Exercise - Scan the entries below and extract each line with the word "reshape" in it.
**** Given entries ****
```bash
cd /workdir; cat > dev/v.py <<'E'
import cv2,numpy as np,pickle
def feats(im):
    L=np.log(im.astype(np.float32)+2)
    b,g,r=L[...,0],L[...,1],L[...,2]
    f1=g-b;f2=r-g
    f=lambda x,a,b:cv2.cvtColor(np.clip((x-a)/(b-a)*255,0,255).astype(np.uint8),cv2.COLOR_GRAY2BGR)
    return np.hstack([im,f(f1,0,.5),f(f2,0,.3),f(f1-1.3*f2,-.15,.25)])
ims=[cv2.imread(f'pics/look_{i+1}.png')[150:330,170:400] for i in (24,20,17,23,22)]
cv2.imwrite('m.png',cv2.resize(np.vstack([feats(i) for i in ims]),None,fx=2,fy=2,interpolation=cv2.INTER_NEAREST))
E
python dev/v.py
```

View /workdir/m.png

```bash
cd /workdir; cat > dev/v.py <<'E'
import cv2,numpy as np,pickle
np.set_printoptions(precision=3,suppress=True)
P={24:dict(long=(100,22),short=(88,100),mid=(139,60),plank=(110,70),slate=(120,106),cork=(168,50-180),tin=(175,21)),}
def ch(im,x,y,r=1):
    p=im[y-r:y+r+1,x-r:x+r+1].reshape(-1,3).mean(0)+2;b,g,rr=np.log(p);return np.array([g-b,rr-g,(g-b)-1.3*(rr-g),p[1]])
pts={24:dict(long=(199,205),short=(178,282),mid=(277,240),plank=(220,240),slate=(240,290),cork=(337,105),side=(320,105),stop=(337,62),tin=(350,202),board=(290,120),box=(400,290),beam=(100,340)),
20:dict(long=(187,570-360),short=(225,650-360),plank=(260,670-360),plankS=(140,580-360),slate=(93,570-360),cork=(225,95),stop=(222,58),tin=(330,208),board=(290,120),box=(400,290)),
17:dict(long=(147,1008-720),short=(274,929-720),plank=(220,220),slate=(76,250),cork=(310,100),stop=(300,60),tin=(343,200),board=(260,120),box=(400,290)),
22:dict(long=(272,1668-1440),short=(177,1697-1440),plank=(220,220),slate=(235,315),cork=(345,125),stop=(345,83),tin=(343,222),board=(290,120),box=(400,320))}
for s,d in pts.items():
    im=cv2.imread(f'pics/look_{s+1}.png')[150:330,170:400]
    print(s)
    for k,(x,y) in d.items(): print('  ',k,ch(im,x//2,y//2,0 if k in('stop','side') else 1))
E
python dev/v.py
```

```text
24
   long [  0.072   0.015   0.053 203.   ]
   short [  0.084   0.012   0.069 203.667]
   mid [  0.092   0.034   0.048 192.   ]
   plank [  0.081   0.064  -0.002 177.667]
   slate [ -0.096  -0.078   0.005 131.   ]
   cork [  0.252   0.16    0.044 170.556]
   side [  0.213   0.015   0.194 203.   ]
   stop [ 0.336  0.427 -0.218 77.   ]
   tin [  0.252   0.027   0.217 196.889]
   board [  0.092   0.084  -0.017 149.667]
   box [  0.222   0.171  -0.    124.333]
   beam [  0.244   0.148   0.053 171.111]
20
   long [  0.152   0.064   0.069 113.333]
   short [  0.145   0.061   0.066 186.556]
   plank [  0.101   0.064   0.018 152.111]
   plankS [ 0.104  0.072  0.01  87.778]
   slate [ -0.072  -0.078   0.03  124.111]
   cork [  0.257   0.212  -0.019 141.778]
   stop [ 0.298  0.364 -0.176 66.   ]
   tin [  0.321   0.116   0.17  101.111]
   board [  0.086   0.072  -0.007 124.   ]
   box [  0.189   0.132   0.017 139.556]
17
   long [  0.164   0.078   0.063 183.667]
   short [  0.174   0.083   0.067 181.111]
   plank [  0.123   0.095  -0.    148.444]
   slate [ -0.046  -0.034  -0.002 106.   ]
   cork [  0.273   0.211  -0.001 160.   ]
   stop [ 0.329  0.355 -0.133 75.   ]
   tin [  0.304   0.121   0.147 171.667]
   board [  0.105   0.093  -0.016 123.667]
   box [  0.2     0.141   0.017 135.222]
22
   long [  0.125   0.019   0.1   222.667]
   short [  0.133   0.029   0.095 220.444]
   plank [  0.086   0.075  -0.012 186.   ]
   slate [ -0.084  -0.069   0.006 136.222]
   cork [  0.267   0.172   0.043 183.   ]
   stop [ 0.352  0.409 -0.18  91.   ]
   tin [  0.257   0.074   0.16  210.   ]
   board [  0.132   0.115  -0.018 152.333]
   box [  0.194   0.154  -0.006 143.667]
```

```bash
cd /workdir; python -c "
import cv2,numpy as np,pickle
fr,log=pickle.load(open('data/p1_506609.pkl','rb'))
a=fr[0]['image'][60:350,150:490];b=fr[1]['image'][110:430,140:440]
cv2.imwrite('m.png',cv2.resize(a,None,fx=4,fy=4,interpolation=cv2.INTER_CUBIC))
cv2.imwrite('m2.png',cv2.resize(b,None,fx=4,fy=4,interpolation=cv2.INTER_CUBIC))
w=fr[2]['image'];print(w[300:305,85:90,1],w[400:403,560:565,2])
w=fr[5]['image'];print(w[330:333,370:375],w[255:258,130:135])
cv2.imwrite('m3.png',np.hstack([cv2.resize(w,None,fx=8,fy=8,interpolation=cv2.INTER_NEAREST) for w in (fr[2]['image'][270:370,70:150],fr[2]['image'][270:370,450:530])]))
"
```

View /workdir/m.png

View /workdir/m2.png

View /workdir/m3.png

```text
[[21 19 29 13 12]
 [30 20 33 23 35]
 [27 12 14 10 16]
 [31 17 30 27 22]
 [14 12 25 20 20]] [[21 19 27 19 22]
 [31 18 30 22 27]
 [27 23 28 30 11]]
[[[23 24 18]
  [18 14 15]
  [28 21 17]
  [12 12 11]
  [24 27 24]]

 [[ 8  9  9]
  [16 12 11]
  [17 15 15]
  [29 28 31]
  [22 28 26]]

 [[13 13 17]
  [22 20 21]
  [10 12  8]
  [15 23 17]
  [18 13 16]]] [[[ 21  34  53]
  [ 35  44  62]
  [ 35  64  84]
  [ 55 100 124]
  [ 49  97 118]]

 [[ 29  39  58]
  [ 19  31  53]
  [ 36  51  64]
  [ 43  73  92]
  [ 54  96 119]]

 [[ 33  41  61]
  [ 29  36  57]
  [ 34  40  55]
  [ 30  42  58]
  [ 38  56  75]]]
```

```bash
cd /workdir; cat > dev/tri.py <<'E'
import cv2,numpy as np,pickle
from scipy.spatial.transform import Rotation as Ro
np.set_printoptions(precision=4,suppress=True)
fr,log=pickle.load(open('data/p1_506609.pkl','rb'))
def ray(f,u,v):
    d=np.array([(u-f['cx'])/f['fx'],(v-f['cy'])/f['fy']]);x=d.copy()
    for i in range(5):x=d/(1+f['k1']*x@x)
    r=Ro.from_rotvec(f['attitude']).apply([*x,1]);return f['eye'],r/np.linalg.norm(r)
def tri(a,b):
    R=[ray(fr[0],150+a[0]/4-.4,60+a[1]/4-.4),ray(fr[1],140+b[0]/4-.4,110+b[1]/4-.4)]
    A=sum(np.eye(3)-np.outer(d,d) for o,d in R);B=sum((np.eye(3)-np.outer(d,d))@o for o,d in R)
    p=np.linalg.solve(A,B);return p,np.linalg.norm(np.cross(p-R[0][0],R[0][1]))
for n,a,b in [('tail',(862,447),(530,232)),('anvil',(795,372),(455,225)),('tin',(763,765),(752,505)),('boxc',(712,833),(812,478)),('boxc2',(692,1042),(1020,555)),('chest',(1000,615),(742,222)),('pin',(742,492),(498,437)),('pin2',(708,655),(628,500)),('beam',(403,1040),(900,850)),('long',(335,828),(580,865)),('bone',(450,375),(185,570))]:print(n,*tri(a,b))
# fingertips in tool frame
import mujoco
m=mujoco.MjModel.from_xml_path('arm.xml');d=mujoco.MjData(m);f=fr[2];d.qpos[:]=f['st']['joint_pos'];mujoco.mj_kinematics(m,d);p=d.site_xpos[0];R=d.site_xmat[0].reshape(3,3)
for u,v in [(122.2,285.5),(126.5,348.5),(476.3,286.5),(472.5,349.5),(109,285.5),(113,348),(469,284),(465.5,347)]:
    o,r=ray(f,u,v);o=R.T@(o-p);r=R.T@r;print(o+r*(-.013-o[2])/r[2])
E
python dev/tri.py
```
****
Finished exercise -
    p=im[y-r:y+r+1,x-r:x+r+1].reshape(-1,3).mean(0)+2;b,g,rr=np.log(p);return np.array([g-b,rr-g,(g-b)-1.3*(rr-g),p[1]])
m=mujoco.MjModel.from_xml_path('arm.xml');d=mujoco.MjData(m);f=fr[2];d.qpos[:]=f['st']['joint_pos'];mujoco.mj_kinematics(m,d);p=d.site_xpos[0];R=d.site_xmat[0].reshape(3,3)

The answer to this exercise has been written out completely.